5.1. The fact that satisfaction u/s 153C of the Act in the case was recorded on 2nd November, 2009, is not disputed by both the parties. In the judgment cited above, the Hon'ble High Court has held that when the Assessing Officer of searched person and such other person in whose case proceedings under section 153C are initiated, is the same officer, then the date of recording of satisfaction would be construed as the date of handing over of the seized records by the Assessing Officer of searched person to the Assessing Officer of such other person in whose case proceedings under section 153C are initiated. Since the Hon'ble High Court has already construed the relevant provisions, we do not concur with the arguments advanced by the ld. CIT DR on this count. Respectfully following the above judgment of the Hon'ble High Court in RRJ Securities (supra) the date of handing over of seized material/ record by the Assessing Officer of searched party to the Assessing Officer of the assessee would be 2nd November, 2009. Further, following the judgment, the six assessment years for which assessment/re-assessment could be 29 IT(SS)A No.145, 146, 1206 and 1286/Ahd/2018 made u/s 153C of the Act would also have to be construed as from the reference date of handing over of assets/documents to the Assessing Officer of the assessee. In the case in hand, it would be the date of recording satisfaction under section 153 of the Act i.e. 2nd November, 2009, and therefore, six assessment years which would eligible for assessment/re- assessment would commence from assessment year 2004- 05 to assessment year 2009-10. The assessment/re- assessment in respect of assessment year 2003-04 would, thus, be beyond the period of six assessment year as reckoned with reference to the date of satisfaction recorded by the Assessing Officer of the searched person. We, therefore, hold that the learned CIT(A) was quite justified in considering the assessment for assessment year 2003-04 as outside the scope of section 153C of the Act, being barred by limitation and without jurisdiction. Accordingly, the impugned assessment order is liable to be quashed. We decide accordingly."

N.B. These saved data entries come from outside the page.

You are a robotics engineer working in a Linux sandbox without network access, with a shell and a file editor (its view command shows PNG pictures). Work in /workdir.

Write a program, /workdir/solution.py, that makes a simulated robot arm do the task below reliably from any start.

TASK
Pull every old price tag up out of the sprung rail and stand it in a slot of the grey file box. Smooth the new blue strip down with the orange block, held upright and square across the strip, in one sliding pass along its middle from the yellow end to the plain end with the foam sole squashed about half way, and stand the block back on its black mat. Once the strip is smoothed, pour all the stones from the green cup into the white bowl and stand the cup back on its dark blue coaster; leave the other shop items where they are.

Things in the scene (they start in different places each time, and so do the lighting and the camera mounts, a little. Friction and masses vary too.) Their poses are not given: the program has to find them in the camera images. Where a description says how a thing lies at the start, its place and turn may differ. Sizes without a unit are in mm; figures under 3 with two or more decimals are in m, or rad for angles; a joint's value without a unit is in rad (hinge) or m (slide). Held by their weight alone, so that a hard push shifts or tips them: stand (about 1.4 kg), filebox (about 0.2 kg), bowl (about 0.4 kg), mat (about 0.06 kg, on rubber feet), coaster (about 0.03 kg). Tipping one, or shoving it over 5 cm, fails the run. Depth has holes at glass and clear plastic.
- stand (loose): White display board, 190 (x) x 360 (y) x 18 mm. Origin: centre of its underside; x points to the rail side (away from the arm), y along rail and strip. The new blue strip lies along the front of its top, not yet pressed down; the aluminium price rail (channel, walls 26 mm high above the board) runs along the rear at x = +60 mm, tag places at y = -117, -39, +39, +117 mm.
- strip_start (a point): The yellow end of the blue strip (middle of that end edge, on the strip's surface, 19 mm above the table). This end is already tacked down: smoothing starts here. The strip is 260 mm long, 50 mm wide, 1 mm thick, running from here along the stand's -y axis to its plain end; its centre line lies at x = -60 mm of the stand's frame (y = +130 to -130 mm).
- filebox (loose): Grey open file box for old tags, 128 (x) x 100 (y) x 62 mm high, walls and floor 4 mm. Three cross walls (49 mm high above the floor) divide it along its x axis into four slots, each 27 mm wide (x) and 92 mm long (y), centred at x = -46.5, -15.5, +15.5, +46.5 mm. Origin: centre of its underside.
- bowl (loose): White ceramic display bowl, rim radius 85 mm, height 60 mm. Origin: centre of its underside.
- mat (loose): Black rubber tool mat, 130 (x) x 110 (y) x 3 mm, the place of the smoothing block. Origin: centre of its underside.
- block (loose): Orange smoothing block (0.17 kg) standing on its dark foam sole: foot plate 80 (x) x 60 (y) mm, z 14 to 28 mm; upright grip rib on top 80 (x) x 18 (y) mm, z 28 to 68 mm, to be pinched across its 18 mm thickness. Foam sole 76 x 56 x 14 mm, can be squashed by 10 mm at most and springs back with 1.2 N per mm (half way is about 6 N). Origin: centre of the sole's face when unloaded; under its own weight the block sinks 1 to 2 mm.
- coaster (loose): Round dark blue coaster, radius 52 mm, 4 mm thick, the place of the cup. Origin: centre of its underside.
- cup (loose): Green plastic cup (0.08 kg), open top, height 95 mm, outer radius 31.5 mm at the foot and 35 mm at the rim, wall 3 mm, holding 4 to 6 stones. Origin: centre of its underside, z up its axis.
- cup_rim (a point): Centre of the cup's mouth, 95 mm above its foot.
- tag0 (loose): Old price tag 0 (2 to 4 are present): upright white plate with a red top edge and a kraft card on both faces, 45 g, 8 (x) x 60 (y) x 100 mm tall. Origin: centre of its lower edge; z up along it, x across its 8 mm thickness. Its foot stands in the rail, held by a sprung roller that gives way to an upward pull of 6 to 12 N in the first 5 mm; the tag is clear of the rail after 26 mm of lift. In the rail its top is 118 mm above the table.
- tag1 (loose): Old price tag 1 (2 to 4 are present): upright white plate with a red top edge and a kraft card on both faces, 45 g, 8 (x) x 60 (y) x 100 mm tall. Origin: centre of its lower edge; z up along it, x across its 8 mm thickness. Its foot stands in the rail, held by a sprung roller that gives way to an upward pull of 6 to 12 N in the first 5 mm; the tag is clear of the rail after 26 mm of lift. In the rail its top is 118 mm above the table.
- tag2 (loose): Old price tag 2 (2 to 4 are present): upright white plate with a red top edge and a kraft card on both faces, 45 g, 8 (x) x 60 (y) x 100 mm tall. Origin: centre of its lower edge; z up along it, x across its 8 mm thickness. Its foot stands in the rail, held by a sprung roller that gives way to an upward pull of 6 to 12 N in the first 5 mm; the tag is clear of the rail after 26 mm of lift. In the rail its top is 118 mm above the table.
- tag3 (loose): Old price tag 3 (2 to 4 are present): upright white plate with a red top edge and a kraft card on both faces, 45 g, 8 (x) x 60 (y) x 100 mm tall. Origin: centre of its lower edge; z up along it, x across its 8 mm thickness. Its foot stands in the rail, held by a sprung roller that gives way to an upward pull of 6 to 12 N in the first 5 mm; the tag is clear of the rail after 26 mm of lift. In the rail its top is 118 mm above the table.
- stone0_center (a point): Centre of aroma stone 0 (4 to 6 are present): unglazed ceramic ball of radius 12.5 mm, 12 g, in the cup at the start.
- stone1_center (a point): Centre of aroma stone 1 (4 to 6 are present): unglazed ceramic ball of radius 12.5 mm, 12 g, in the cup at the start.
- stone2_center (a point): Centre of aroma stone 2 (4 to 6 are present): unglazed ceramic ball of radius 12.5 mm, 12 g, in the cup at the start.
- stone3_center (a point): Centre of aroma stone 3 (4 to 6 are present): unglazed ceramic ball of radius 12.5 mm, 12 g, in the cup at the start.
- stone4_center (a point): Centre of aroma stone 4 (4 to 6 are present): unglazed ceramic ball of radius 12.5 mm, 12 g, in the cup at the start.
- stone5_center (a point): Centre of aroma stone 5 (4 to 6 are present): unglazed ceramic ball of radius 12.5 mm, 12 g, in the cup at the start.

7.3. The ITAT, Delhi, C-Bench, in the case of Pavitra Realcon Pvt. Ltd., New Delhi vs. ACIT, C.C.32, New Delhi (supra) under the same circumstances held that "assessment completed under section 143(3) is invalid". The relevant para-16 of the order is reproduced as under :

16. "We find the year for which the impugned assessment order has been passed u/s 143(3) is for assessment year 2011-
12. This year falls within the period of six years when counted from the date of recording of satisfaction note u/s 153/153C of the I.T. Act which is deemed date of search. The Act h as been amended recently by the Finance Act, 2017 with prospective effect i.e., from assessment year 2018-19. Thus, the period is same now only for the searched parties as well as the other person as per the amended provisions of the said section. In view of the above, we hold that the assessment completed u/s 143(3) is invalid."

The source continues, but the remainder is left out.